Clinical Analysis of Sinonasal Malignant Lymphoma: Treatment Modalities and Prognostic Factors
10.3342/kjorl-hns.2023.01025
- Author:
Seo Young KIM
1
;
Jeong Kyou KIM
;
Young Chul KIM
;
Joonsik YOON
;
Soo Min KIM
;
Jeeyeon PARK
;
Doo Hyun SONG
;
Hyun Jik KIM
Author Information
1. Department of Otorhinolaryngology-Head and Neck Surgery, Seoul National University Hospital, Seoul National University College of Medicine, Seoul, Korea
- Publication Type:Original Article
- From:Korean Journal of Otolaryngology - Head and Neck Surgery
2024;67(9):482-487
- CountryRepublic of Korea
- Language:Korean
-
Abstract:
Background and Objectives:Sinonasal malignant lymphoma is rare and aggressive. Its low incidence has made detailed studies on epidemiology, survival, and consensus treatment modalities a challenge, and also has limited developing standardized protocols for diagnosis and management. This study analyzes the clinical factors of patients diagnosed with sinonasal malignant lymphoma and their treatment modalities to understand therapeutic outcome and prognostic factors.Subjects and Method The medical records of patients diagnosed between 2011 and 2020 as sinonasal (SN) malignant lymphoma (extranodal NK/T cell lymphoma [ENKTL]/diffuse large B cell lymphoma [DLBCL]) in Seoul national university hospital were retrospectively reviewed.
Results:A total 42 patients were included in the study. Of those, 30 patients were SN-ENKTL, 12 patients were SN-DLBCL. The mean age of SN-DLBCL and SN-DLBCL groups was 52.8±14.4, 60.8±12.4, respectively.
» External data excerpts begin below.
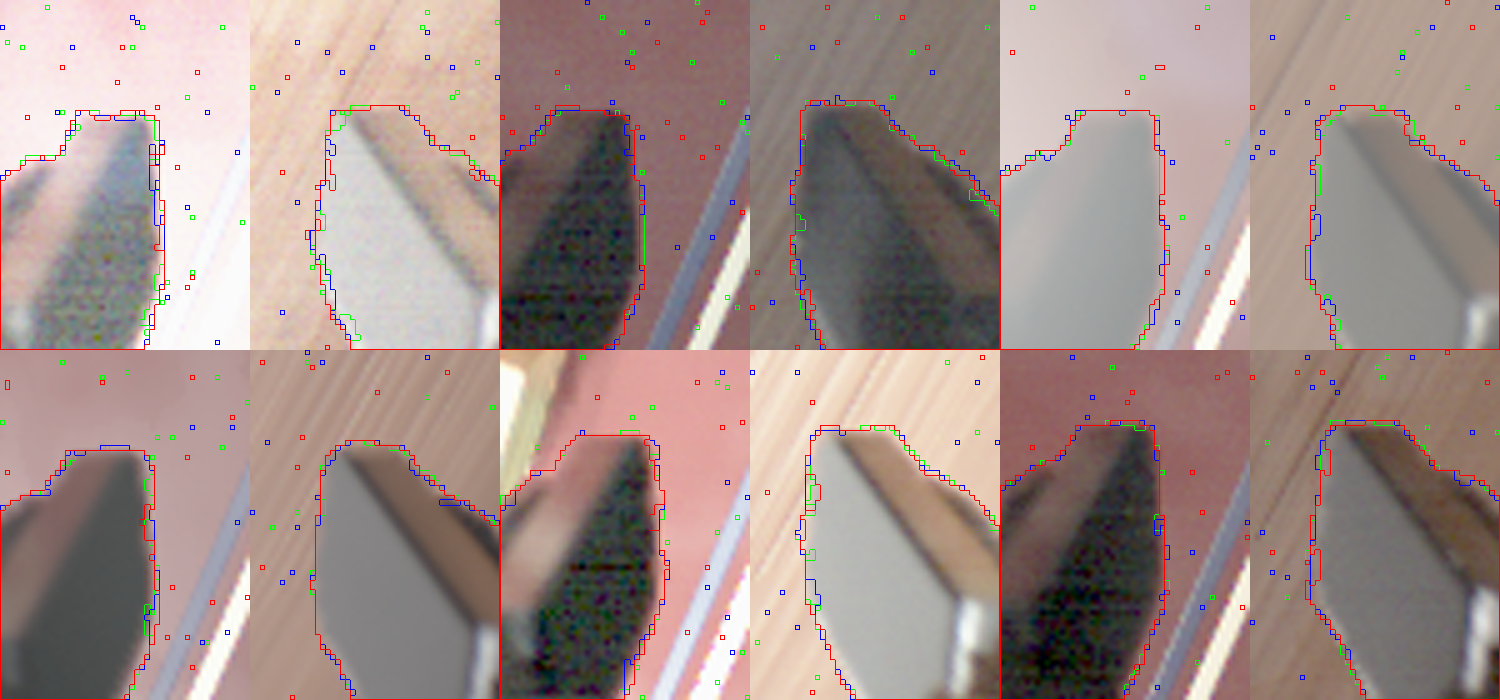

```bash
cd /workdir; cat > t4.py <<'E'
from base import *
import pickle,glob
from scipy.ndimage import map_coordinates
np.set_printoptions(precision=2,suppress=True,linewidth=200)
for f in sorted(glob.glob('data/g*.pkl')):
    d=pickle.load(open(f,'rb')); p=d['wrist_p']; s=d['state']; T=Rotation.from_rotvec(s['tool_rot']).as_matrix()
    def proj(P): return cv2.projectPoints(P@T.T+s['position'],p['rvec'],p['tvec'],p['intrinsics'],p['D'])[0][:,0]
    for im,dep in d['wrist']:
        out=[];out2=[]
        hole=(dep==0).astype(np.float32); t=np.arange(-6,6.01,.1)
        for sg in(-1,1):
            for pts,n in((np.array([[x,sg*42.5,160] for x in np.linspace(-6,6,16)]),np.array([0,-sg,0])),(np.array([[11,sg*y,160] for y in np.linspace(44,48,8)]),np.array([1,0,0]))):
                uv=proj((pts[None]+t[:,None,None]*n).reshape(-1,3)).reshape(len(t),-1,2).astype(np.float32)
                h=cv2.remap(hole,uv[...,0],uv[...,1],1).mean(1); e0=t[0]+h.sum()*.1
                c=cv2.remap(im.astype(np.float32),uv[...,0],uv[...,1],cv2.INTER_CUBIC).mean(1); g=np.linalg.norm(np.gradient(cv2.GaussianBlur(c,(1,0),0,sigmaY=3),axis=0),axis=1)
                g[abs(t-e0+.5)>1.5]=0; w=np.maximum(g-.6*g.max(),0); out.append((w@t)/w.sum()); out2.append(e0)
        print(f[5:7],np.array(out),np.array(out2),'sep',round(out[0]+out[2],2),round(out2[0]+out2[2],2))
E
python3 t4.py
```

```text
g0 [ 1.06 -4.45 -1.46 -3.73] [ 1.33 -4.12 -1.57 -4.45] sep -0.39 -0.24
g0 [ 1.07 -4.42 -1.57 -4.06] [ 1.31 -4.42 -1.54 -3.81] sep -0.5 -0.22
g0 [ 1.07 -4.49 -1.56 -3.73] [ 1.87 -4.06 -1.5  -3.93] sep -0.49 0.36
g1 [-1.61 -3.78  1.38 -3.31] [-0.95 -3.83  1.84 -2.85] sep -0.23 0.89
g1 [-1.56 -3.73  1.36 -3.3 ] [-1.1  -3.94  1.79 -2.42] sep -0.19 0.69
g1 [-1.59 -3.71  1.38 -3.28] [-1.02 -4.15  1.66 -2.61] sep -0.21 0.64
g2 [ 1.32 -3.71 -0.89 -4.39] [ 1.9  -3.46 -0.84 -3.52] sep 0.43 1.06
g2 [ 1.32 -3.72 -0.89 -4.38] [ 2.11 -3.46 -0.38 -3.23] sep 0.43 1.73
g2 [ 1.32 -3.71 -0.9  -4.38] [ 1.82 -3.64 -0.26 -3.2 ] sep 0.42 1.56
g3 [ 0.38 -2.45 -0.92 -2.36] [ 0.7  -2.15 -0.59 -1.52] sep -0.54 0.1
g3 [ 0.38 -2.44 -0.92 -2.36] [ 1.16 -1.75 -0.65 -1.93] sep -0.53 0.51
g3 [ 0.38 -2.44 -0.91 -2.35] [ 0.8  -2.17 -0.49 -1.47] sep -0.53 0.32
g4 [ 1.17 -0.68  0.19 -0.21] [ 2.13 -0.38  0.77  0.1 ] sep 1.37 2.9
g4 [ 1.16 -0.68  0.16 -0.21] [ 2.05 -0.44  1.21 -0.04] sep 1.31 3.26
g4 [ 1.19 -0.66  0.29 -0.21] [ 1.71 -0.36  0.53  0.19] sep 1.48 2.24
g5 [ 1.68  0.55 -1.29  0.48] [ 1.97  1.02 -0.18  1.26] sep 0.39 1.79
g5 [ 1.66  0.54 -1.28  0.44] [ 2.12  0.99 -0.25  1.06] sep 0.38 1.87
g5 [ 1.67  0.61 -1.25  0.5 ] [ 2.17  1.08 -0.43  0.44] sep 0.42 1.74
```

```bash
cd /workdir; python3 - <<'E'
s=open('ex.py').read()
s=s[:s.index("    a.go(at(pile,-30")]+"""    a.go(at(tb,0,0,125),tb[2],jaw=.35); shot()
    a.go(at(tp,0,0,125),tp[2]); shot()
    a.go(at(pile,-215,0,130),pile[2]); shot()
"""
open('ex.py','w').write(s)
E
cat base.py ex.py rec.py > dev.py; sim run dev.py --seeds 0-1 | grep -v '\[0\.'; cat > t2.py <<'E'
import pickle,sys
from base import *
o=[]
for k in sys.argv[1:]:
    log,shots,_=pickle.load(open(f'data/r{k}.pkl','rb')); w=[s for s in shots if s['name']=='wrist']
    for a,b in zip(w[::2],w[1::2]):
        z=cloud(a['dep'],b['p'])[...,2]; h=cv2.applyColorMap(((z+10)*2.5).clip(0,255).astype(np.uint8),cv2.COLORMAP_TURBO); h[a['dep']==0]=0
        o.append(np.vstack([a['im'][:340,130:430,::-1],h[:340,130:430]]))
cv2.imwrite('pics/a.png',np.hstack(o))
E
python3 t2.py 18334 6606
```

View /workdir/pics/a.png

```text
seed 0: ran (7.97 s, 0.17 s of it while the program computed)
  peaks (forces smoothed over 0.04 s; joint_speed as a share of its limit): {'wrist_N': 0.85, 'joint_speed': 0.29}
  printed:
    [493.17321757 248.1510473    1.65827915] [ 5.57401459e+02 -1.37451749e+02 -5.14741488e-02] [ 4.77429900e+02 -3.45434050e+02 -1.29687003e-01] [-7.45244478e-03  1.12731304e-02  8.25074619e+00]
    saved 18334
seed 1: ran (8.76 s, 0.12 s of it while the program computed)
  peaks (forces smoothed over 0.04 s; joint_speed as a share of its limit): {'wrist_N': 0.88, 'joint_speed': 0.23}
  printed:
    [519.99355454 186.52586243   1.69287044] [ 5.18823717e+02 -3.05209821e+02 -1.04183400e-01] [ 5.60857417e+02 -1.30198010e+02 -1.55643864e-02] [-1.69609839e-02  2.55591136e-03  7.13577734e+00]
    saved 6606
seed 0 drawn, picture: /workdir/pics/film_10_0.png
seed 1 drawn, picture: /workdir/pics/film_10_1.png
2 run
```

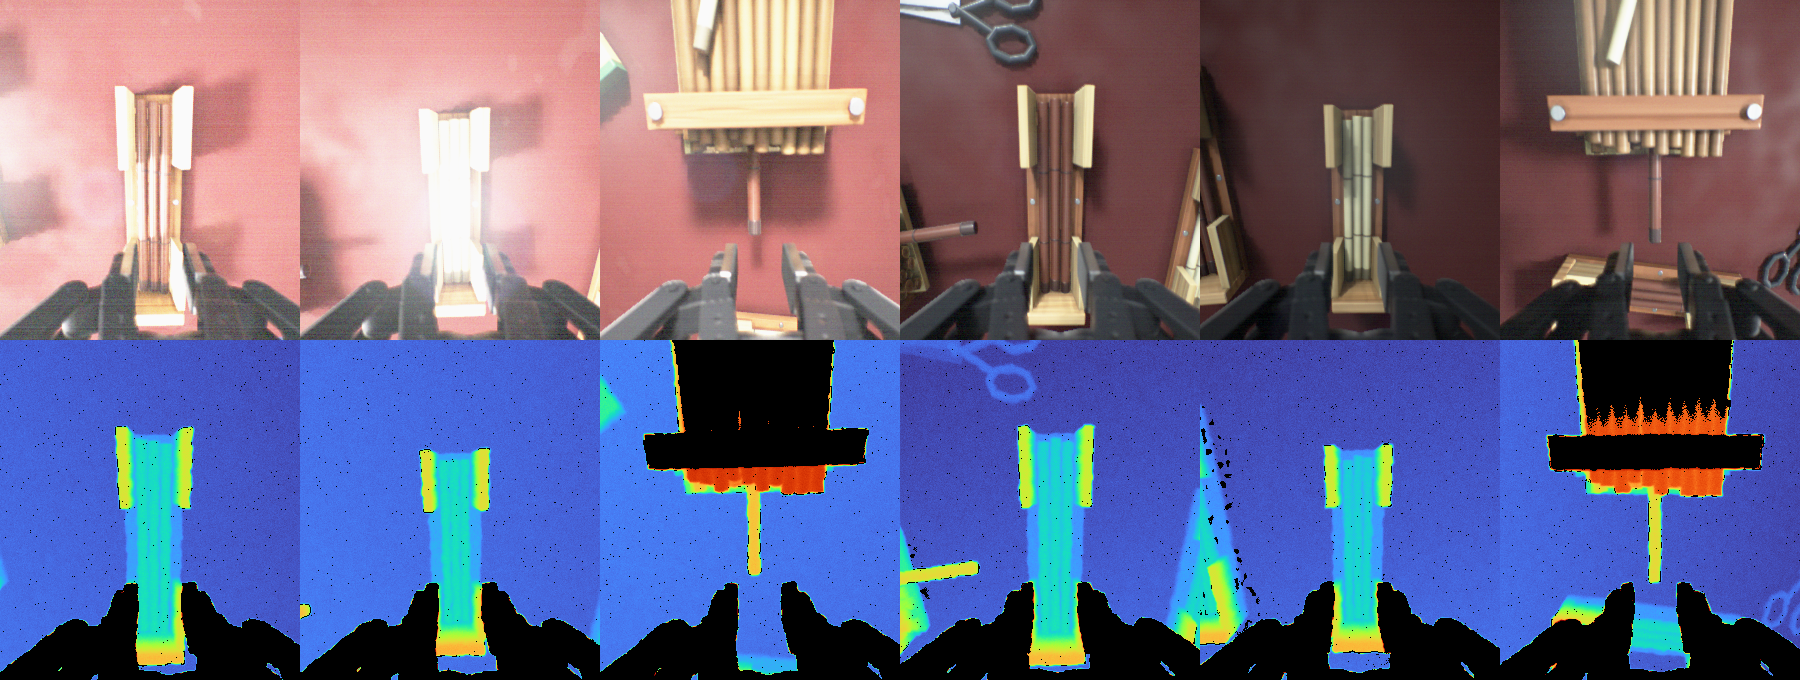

The main chief complaint was nasal obstruction (54%). Approximately 75% were diagnosed as stage II (Ann-Arbor staging system) and most of the patients received multi-agent chemotherapy or chemoradiotherapy. The 3-year overall survival rate for SN-DLBCL and SN-DLBCL groups was roughly 90%, 88.9%, respectively and the average of disease-free survival period was approximately 41.1 and 22.1 months, respectively, after initiation of treatment.
Conclusion:We found that sinonasal malignant lymphoma is highly responsive to chemo or chemoradiotherapy. Early accurate diagnosis is important as early-stage patients receiving therapy may benefit from chemo or chemoradiotherapy. Our clinical data showed that in ambiguous situations, wide excision should be considered for diagnosis.